A brisa que sobe do chão possui um aroma adocicadamente entorpecente. Sua acidez é branda e traz consigo uma espécie de melancolia aconchegante que chega a acariciar o ouvinte, que se vê embebido em um conforto misturado entre tristeza e nostalgia. Apesar das frases suavemente sincopadas da bateria de Guilherme Boll, é a guitarra de Marcelo Henkin que dá a devida textura à canção. Enquanto o baixo de Joni Oliveira vai conquistando seu espaço com um tímido corpo, Woo Pt. 2 vai assumindo ares sinistros durante as pontes entre os versos. Misturando um embrionário doom metal com stoner rock, a faixa passa a transformar a paisagem em algo nebuloso e ligeiramente caótico. Surpreendente, ainda, Woo Pt. 2 recebe um sonar adocicado e gélido do sintetizador que deixa a canção com um sutil aroma céltico, transformando por completo toda a ambiência sensorial até seu encerramento absoluto.


A chuva cai do lado de fora do quarto como um véu. Esse véu, porém, não vem acompanhado do frio, de um céu cinza e de um estado entorpecidamente melancólico. Ele vem, sim, fresco e com teores levemente nostálgicos pelas frestas de luz solar que rompem as fracas camadas de nuvem.

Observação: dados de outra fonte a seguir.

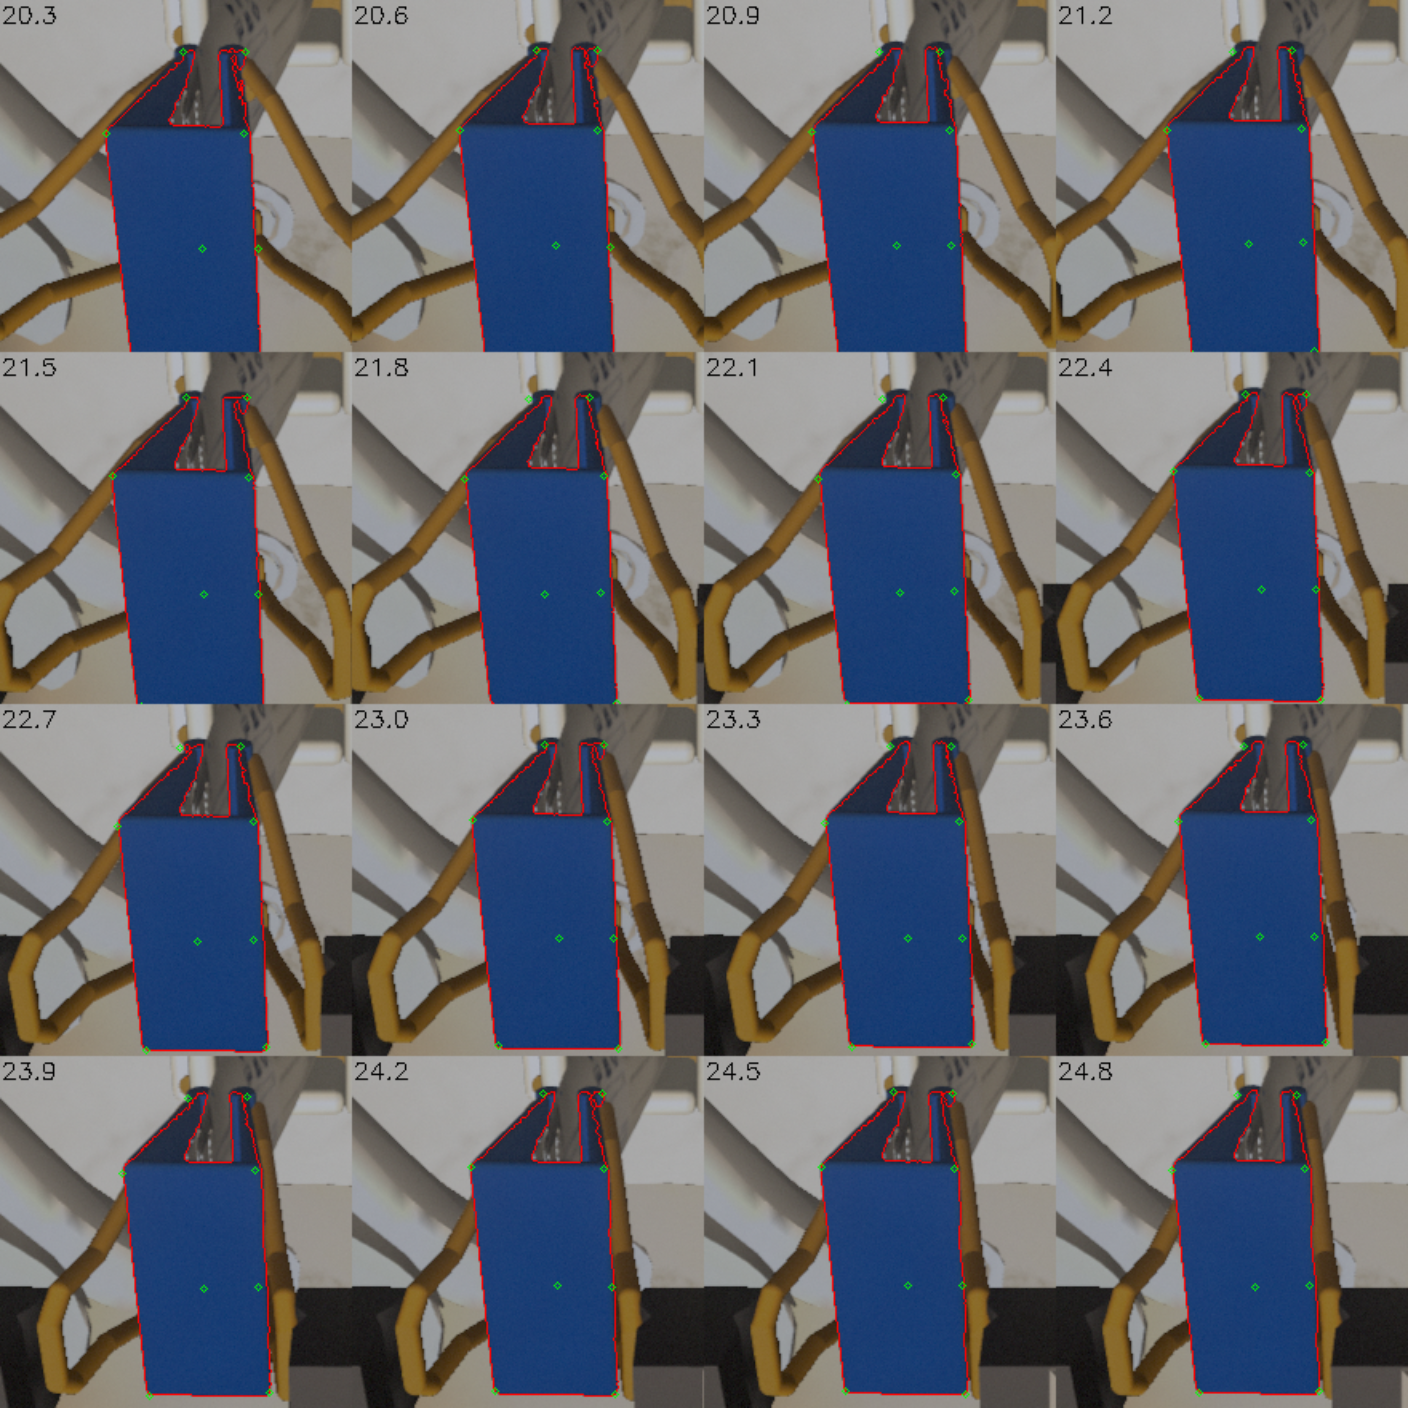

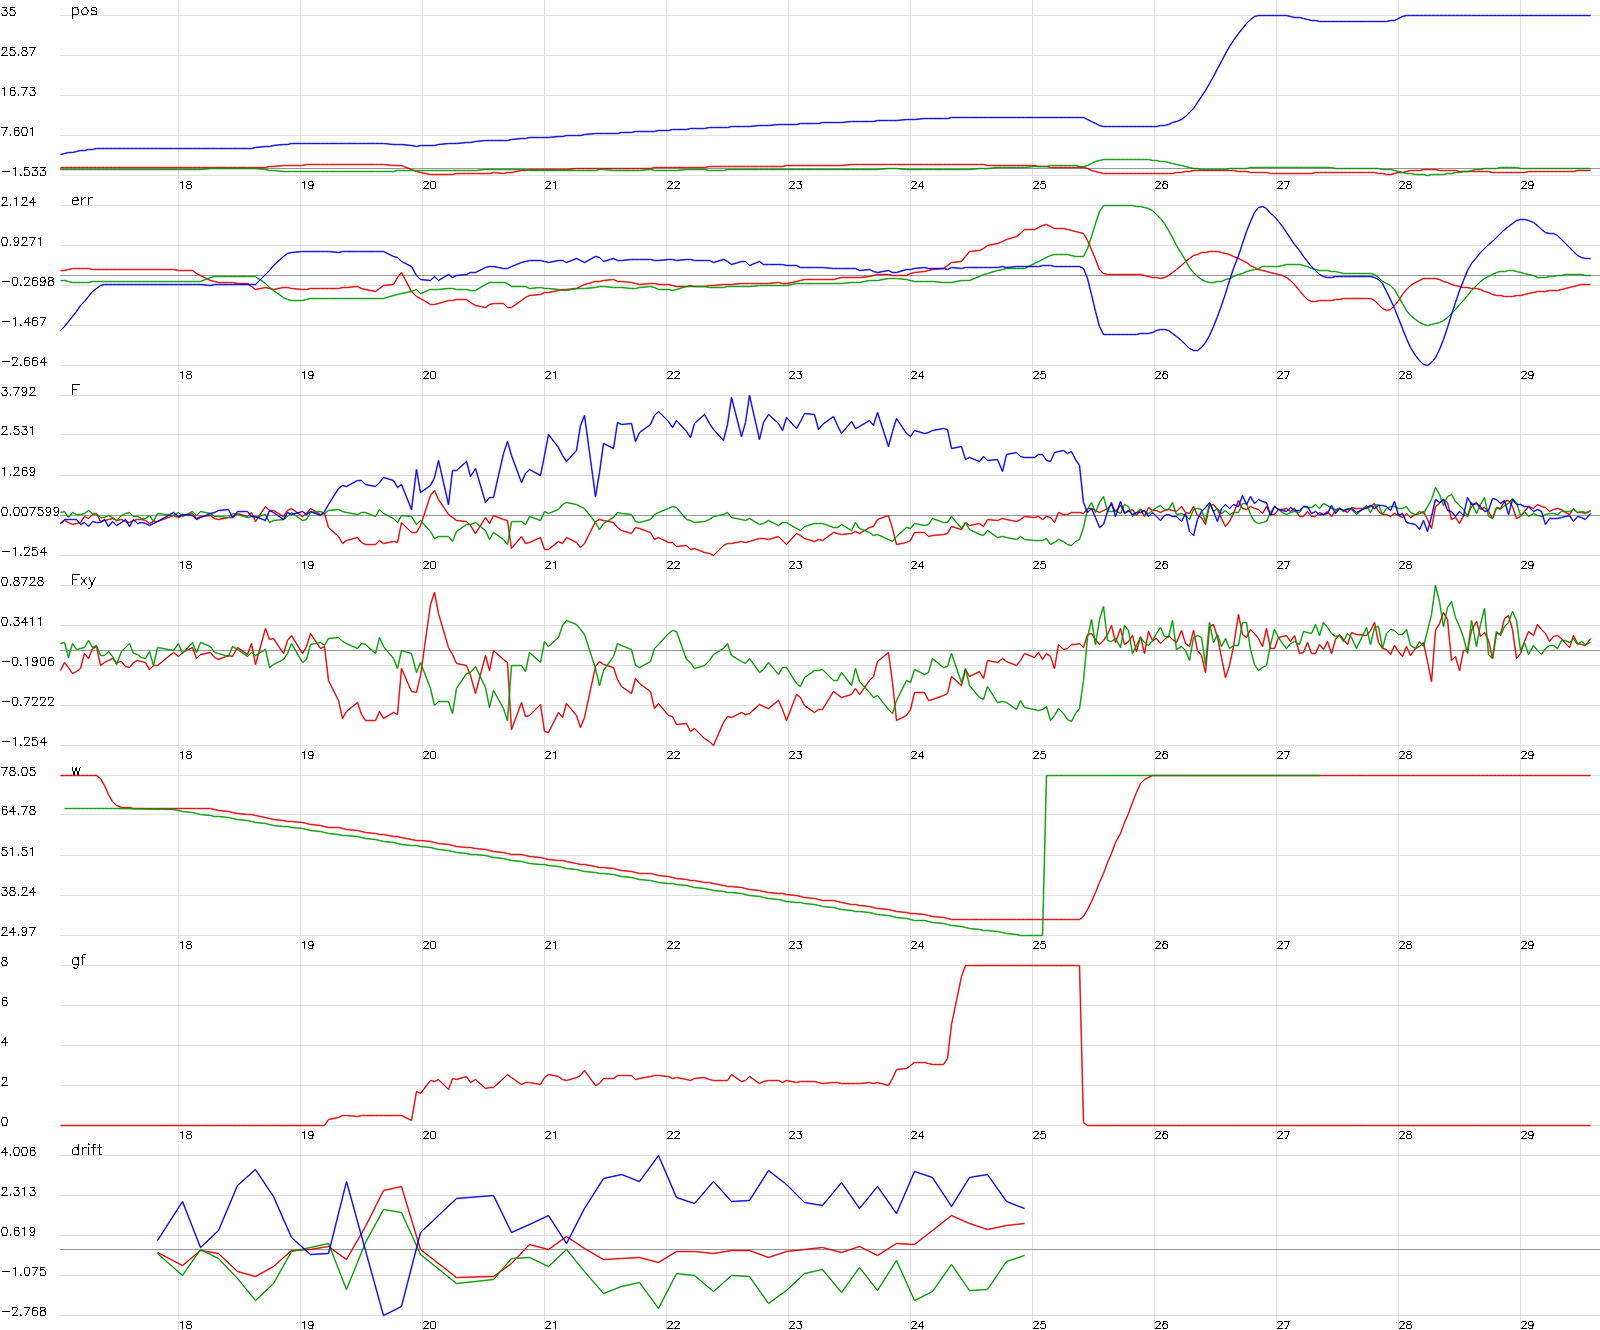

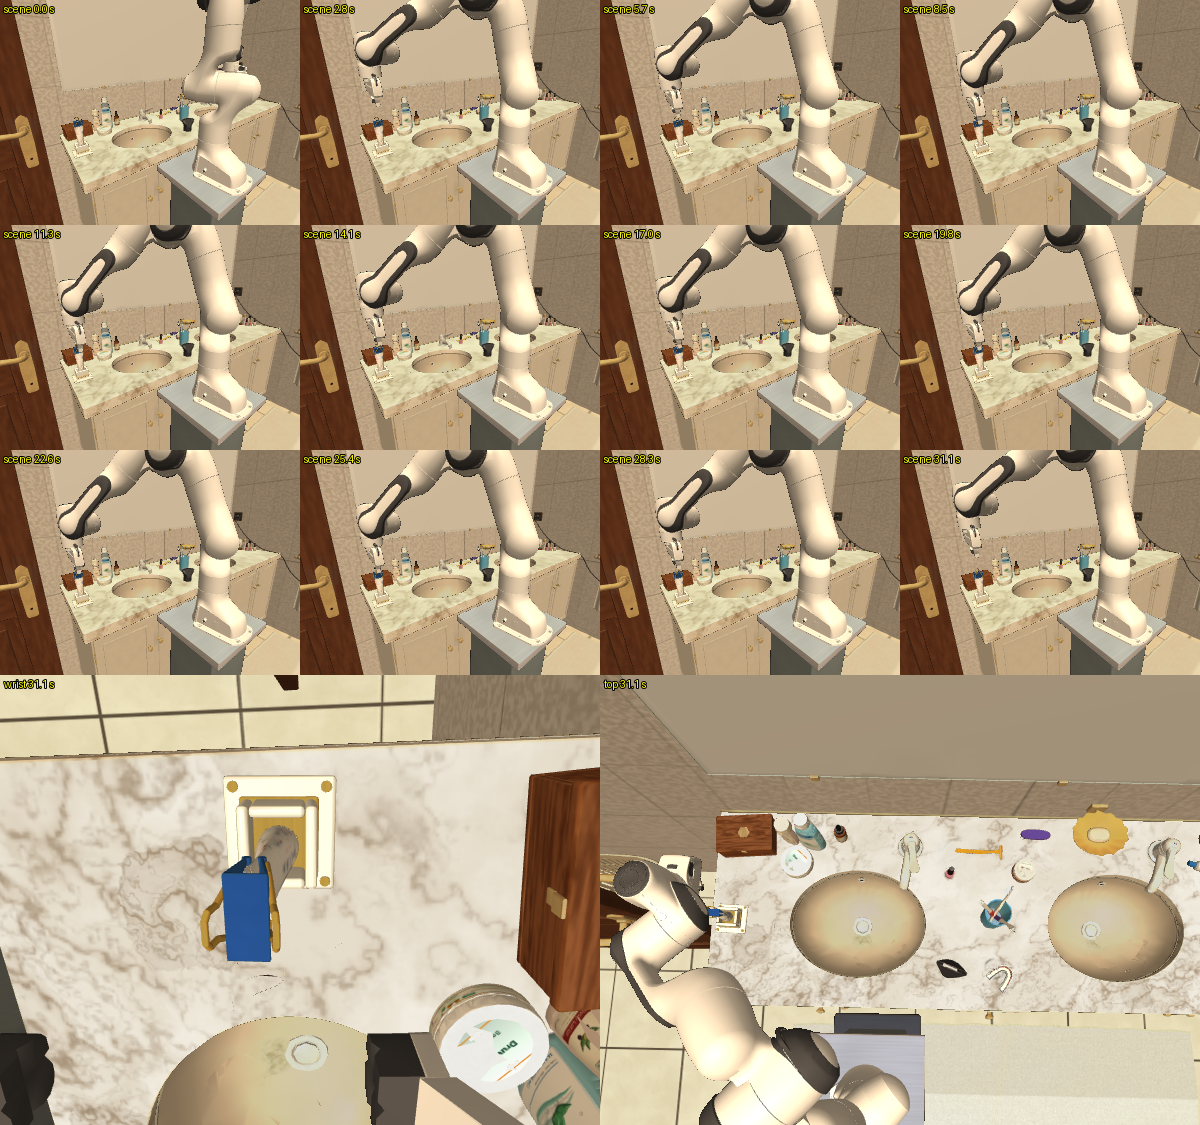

Eis então que a paisagem de Acelerado se torna bela em seu estado monocromático, mas de convite às memórias calorosas, como se fosse uma proposta de readquirir a felicidade e a gratidão pela vida. Isso só é capaz por conta da afinação da guitarra e pela sincronia dos músicos, que deram a esse ambiente a perfeita trilha sonora de um indie rock noventista. Ao ser banhada por uma linearidade quase hipnótica, Acelerado acaba, inevitavelmente, transpirando uma essência melancólica e, até mesmo, psicodélica, enquanto parece dar uma freada na leve aceleração rítmica para encarnar um embrionário MPB como forma de recuperar a calma e a serenidade.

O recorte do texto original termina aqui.